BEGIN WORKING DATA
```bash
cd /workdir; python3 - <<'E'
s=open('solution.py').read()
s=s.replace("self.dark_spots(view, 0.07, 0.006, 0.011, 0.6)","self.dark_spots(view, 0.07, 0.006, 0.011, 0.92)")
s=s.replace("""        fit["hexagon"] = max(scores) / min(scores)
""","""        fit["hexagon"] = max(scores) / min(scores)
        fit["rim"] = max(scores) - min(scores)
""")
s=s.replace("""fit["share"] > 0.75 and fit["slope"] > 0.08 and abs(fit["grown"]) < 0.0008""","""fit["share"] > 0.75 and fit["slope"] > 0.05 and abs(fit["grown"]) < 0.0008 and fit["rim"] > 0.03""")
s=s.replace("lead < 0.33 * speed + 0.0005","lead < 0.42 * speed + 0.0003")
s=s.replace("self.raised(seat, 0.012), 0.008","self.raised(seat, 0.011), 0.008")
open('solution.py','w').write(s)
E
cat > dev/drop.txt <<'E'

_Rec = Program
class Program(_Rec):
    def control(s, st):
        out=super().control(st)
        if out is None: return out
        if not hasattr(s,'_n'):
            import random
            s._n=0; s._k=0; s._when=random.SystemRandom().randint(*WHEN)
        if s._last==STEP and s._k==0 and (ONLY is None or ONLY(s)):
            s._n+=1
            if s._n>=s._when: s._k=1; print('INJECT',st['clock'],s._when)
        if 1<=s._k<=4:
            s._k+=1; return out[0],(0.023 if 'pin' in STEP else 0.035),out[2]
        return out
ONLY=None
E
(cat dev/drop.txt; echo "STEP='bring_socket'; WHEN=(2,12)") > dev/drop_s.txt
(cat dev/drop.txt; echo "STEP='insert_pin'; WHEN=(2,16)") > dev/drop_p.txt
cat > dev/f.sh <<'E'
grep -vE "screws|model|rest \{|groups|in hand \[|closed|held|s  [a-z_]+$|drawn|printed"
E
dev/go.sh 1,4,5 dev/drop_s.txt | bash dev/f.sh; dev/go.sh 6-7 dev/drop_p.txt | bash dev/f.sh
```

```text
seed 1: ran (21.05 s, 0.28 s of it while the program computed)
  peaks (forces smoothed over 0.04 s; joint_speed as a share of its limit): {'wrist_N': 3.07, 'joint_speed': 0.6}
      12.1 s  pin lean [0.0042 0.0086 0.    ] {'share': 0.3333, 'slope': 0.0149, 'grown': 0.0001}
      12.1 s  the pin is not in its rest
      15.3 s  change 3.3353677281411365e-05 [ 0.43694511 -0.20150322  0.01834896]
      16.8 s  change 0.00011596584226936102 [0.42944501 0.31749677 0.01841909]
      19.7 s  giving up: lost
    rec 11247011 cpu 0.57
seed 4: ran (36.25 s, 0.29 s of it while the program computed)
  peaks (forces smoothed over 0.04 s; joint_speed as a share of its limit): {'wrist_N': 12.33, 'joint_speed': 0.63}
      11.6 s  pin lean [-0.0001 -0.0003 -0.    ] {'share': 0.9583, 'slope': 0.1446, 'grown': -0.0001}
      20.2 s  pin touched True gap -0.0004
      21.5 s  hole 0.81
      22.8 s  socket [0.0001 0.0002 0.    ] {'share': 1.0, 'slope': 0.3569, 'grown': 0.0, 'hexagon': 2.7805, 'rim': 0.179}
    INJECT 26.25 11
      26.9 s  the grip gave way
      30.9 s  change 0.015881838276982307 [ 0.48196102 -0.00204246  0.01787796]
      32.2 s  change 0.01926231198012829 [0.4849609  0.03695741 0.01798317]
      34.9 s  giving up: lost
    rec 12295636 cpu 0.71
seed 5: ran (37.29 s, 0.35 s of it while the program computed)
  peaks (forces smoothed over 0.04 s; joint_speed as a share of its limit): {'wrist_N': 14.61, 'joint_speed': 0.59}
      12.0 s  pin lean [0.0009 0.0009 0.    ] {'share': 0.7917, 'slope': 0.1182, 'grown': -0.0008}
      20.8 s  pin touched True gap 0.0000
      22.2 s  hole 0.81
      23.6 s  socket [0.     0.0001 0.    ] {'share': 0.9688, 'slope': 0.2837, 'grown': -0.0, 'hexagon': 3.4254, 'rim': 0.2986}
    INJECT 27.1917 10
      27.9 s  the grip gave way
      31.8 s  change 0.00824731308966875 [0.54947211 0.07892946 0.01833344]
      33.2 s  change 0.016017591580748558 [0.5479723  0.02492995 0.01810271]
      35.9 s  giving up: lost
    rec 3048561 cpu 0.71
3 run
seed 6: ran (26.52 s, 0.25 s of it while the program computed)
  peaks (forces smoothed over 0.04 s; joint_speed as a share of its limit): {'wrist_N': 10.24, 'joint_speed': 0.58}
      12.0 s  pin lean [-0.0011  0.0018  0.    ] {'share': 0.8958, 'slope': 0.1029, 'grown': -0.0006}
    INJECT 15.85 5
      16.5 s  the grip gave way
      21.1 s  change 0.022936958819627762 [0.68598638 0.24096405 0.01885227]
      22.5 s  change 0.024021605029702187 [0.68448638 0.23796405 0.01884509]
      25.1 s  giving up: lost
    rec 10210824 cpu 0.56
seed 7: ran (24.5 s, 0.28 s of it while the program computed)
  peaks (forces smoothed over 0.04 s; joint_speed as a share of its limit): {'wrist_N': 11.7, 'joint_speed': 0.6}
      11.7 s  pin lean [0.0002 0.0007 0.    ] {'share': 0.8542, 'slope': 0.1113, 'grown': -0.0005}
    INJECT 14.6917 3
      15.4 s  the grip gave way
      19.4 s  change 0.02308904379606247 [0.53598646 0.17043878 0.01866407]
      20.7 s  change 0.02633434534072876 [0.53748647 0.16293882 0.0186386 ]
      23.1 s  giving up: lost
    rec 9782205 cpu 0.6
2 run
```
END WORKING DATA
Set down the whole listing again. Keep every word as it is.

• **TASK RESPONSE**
```bash
cd /workdir; python3 - <<'E'
s=open('solution.py').read()
s=s.replace("self.dark_spots(view, 0.07, 0.006, 0.011, 0.6)","self.dark_spots(view, 0.07, 0.006, 0.011, 0.92)")
s=s.replace("""        fit["hexagon"] = max(scores) / min(scores)
""","""        fit["hexagon"] = max(scores) / min(scores)
        fit["rim"] = max(scores) - min(scores)
""")
s=s.replace("""fit["share"] > 0.75 and fit["slope"] > 0.08 and abs(fit["grown"]) < 0.0008""","""fit["share"] > 0.75 and fit["slope"] > 0.05 and abs(fit["grown"]) < 0.0008 and fit["rim"] > 0.03""")
s=s.replace("lead < 0.33 * speed + 0.0005","lead < 0.42 * speed + 0.0003")
s=s.replace("self.raised(seat, 0.012), 0.008","self.raised(seat, 0.011), 0.008")
open('solution.py','w').write(s)
E
cat > dev/drop.txt <<'E'

_Rec = Program
class Program(_Rec):
    def control(s, st):
        out=super().control(st)
        if out is None: return out
        if not hasattr(s,'_n'):
            import random
            s._n=0; s._k=0; s._when=random.SystemRandom().randint(*WHEN)
        if s._last==STEP and s._k==0 and (ONLY is None or ONLY(s)):
            s._n+=1
            if s._n>=s._when: s._k=1; print('INJECT',st['clock'],s._when)
        if 1<=s._k<=4:
            s._k+=1; return out[0],(0.023 if 'pin' in STEP else 0.035),out[2]
        return out
ONLY=None
E
(cat dev/drop.txt; echo "STEP='bring_socket'; WHEN=(2,12)") > dev/drop_s.txt
(cat dev/drop.txt; echo "STEP='insert_pin'; WHEN=(2,16)") > dev/drop_p.txt
cat > dev/f.sh <<'E'
grep -vE "screws|model|rest \{|groups|in hand \[|closed|held|s  [a-z_]+$|drawn|printed"
E
dev/go.sh 1,4,5 dev/drop_s.txt | bash dev/f.sh; dev/go.sh 6-7 dev/drop_p.txt | bash dev/f.sh
```

```text
seed 1: ran (21.05 s, 0.28 s of it while the program computed)
  peaks (forces smoothed over 0.04 s; joint_speed as a share of its limit): {'wrist_N': 3.07, 'joint_speed': 0.6}
      12.1 s  pin lean [0.0042 0.0086 0.    ] {'share': 0.3333, 'slope': 0.0149, 'grown': 0.0001}
      12.1 s  the pin is not in its rest
      15.3 s  change 3.3353677281411365e-05 [ 0.43694511 -0.20150322  0.01834896]
      16.8 s  change 0.00011596584226936102 [0.42944501 0.31749677 0.01841909]
      19.7 s  giving up: lost
    rec 11247011 cpu 0.57
seed 4: ran (36.25 s, 0.29 s of it while the program computed)
  peaks (forces smoothed over 0.04 s; joint_speed as a share of its limit): {'wrist_N': 12.33, 'joint_speed': 0.63}
      11.6 s  pin lean [-0.0001 -0.0003 -0.    ] {'share': 0.9583, 'slope': 0.1446, 'grown': -0.0001}
      20.2 s  pin touched True gap -0.0004
      21.5 s  hole 0.81
      22.8 s  socket [0.0001 0.0002 0.    ] {'share': 1.0, 'slope': 0.3569, 'grown': 0.0, 'hexagon': 2.7805, 'rim': 0.179}
    INJECT 26.25 11
      26.9 s  the grip gave way
      30.9 s  change 0.015881838276982307 [ 0.48196102 -0.00204246  0.01787796]
      32.2 s  change 0.01926231198012829 [0.4849609  0.03695741 0.01798317]
      34.9 s  giving up: lost
    rec 12295636 cpu 0.71
seed 5: ran (37.29 s, 0.35 s of it while the program computed)
  peaks (forces smoothed over 0.04 s; joint_speed as a share of its limit): {'wrist_N': 14.61, 'joint_speed': 0.59}
      12.0 s  pin lean [0.0009 0.0009 0.    ] {'share': 0.7917, 'slope': 0.1182, 'grown': -0.0008}
      20.8 s  pin touched True gap 0.0000
      22.2 s  hole 0.81
      23.6 s  socket [0.     0.0001 0.    ] {'share': 0.9688, 'slope': 0.2837, 'grown': -0.0, 'hexagon': 3.4254, 'rim': 0.2986}
    INJECT 27.1917 10
      27.9 s  the grip gave way
      31.8 s  change 0.00824731308966875 [0.54947211 0.07892946 0.01833344]
      33.2 s  change 0.016017591580748558 [0.5479723  0.02492995 0.01810271]
      35.9 s  giving up: lost
    rec 3048561 cpu 0.71
3 run
seed 6: ran (26.52 s, 0.25 s of it while the program computed)
  peaks (forces smoothed over 0.04 s; joint_speed as a share of its limit): {'wrist_N': 10.24, 'joint_speed': 0.58}
      12.0 s  pin lean [-0.0011  0.0018  0.    ] {'share': 0.8958, 'slope': 0.1029, 'grown': -0.0006}
    INJECT 15.85 5
      16.5 s  the grip gave way
      21.1 s  change 0.022936958819627762 [0.68598638 0.24096405 0.01885227]
      22.5 s  change 0.024021605029702187 [0.68448638 0.23796405 0.01884509]
      25.1 s  giving up: lost
    rec 10210824 cpu 0.56
seed 7: ran (24.5 s, 0.28 s of it while the program computed)
  peaks (forces smoothed over 0.04 s; joint_speed as a share of its limit): {'wrist_N': 11.7, 'joint_speed': 0.6}
      11.7 s  pin lean [0.0002 0.0007 0.    ] {'share': 0.8542, 'slope': 0.1113, 'grown': -0.0005}
    INJECT 14.6917 3
      15.4 s  the grip gave way
      19.4 s  change 0.02308904379606247 [0.53598646 0.17043878 0.01866407]
      20.7 s  change 0.02633434534072876 [0.53748647 0.16293882 0.0186386 ]
      23.1 s  giving up: lost
    rec 9782205 cpu 0.6
2 run
```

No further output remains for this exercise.